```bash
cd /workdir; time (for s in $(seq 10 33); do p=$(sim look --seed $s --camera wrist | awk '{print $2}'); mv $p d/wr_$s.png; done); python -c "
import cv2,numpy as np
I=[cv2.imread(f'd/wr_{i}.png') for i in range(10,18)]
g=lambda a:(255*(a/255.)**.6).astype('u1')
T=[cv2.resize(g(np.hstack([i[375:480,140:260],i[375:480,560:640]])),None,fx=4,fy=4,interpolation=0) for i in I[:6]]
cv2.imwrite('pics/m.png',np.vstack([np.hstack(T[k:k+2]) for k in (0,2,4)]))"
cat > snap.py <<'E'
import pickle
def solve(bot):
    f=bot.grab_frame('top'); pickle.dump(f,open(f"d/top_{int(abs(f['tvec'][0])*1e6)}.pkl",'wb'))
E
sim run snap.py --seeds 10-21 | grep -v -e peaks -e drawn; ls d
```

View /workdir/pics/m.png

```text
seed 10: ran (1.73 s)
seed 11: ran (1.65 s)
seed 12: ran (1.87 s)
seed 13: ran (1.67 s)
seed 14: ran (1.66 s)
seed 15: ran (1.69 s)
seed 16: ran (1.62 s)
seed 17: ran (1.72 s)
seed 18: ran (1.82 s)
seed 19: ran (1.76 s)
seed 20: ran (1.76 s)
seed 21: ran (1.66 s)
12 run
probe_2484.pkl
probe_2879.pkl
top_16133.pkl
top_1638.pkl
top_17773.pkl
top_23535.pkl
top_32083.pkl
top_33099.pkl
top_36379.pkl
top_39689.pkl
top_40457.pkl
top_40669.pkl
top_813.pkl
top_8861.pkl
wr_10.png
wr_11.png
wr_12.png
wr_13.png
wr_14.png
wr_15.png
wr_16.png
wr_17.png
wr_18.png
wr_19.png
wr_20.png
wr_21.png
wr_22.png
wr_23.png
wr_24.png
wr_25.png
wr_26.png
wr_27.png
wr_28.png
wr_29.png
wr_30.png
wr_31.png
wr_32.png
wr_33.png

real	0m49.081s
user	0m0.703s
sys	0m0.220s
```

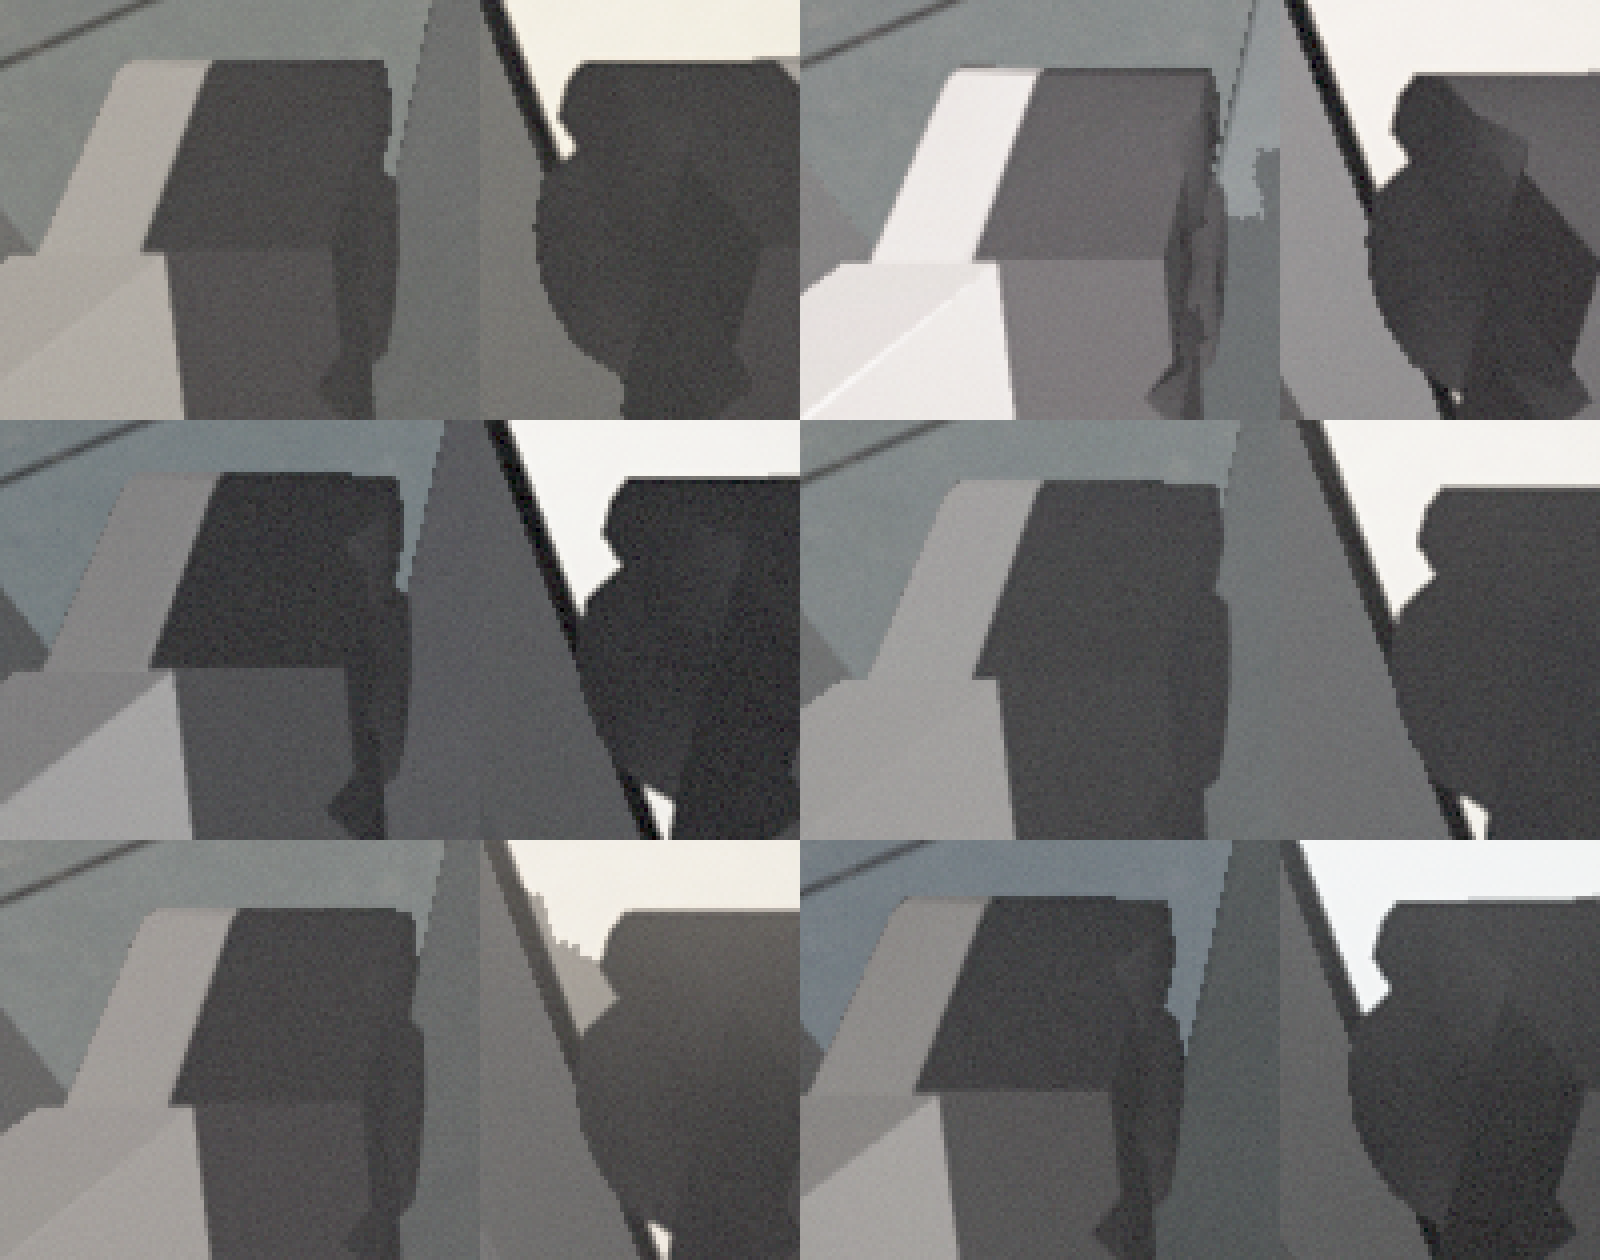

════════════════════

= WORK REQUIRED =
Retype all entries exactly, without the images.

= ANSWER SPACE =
```bash
cd /workdir; time (for s in $(seq 10 33); do p=$(sim look --seed $s --camera wrist | awk '{print $2}'); mv $p d/wr_$s.png; done); python -c "
import cv2,numpy as np
I=[cv2.imread(f'd/wr_{i}.png') for i in range(10,18)]
g=lambda a:(255*(a/255.)**.6).astype('u1')
T=[cv2.resize(g(np.hstack([i[375:480,140:260],i[375:480,560:640]])),None,fx=4,fy=4,interpolation=0) for i in I[:6]]
cv2.imwrite('pics/m.png',np.vstack([np.hstack(T[k:k+2]) for k in (0,2,4)]))"
cat > snap.py <<'E'
import pickle
def solve(bot):
    f=bot.grab_frame('top'); pickle.dump(f,open(f"d/top_{int(abs(f['tvec'][0])*1e6)}.pkl",'wb'))
E
sim run snap.py --seeds 10-21 | grep -v -e peaks -e drawn; ls d
```

View /workdir/pics/m.png

```text
seed 10: ran (1.73 s)
seed 11: ran (1.65 s)
seed 12: ran (1.87 s)
seed 13: ran (1.67 s)
seed 14: ran (1.66 s)
seed 15: ran (1.69 s)
seed 16: ran (1.62 s)
seed 17: ran (1.72 s)
seed 18: ran (1.82 s)
seed 19: ran (1.76 s)
seed 20: ran (1.76 s)
seed 21: ran (1.66 s)
12 run
probe_2484.pkl
probe_2879.pkl
top_16133.pkl
top_1638.pkl
top_17773.pkl
top_23535.pkl
top_32083.pkl
top_33099.pkl
top_36379.pkl
top_39689.pkl
top_40457.pkl
top_40669.pkl
top_813.pkl
top_8861.pkl
wr_10.png
wr_11.png
wr_12.png
wr_13.png
wr_14.png
wr_15.png
wr_16.png
wr_17.png
wr_18.png
wr_19.png
wr_20.png
wr_21.png
wr_22.png
wr_23.png
wr_24.png
wr_25.png
wr_26.png
wr_27.png
wr_28.png
wr_29.png
wr_30.png
wr_31.png
wr_32.png
wr_33.png

real	0m49.081s
user	0m0.703s
sys	0m0.220s
```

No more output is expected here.